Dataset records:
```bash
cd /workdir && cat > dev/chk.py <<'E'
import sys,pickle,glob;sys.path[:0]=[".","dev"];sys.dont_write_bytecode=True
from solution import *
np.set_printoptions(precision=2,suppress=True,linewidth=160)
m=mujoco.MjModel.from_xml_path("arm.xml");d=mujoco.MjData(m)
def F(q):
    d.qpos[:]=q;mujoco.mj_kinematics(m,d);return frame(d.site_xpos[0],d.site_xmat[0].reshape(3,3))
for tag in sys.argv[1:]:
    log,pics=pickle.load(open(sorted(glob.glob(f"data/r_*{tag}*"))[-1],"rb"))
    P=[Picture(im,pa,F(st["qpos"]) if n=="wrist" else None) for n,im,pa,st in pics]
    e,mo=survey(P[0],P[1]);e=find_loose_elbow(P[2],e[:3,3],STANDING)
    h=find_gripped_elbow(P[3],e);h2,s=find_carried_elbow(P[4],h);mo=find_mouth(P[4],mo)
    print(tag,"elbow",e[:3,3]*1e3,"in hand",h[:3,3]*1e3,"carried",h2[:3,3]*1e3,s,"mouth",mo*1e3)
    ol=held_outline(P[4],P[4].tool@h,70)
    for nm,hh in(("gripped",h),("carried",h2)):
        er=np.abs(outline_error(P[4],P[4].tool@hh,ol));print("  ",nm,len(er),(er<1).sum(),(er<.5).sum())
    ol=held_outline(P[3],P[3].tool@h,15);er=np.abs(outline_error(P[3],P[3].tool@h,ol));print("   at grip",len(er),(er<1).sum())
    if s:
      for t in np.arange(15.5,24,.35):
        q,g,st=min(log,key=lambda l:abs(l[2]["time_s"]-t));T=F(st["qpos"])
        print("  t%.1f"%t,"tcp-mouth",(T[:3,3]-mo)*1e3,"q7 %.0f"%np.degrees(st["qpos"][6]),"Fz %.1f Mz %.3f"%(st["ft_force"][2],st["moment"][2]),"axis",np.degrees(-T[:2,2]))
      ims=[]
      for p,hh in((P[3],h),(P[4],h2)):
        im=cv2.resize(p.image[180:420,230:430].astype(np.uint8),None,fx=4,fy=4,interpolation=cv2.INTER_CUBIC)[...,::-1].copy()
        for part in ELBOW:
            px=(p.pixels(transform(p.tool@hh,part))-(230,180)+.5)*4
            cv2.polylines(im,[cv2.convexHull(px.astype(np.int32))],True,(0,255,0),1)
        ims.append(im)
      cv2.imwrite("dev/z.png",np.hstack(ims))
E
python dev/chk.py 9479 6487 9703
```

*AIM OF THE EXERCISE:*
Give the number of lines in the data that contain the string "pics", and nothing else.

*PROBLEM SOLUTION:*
2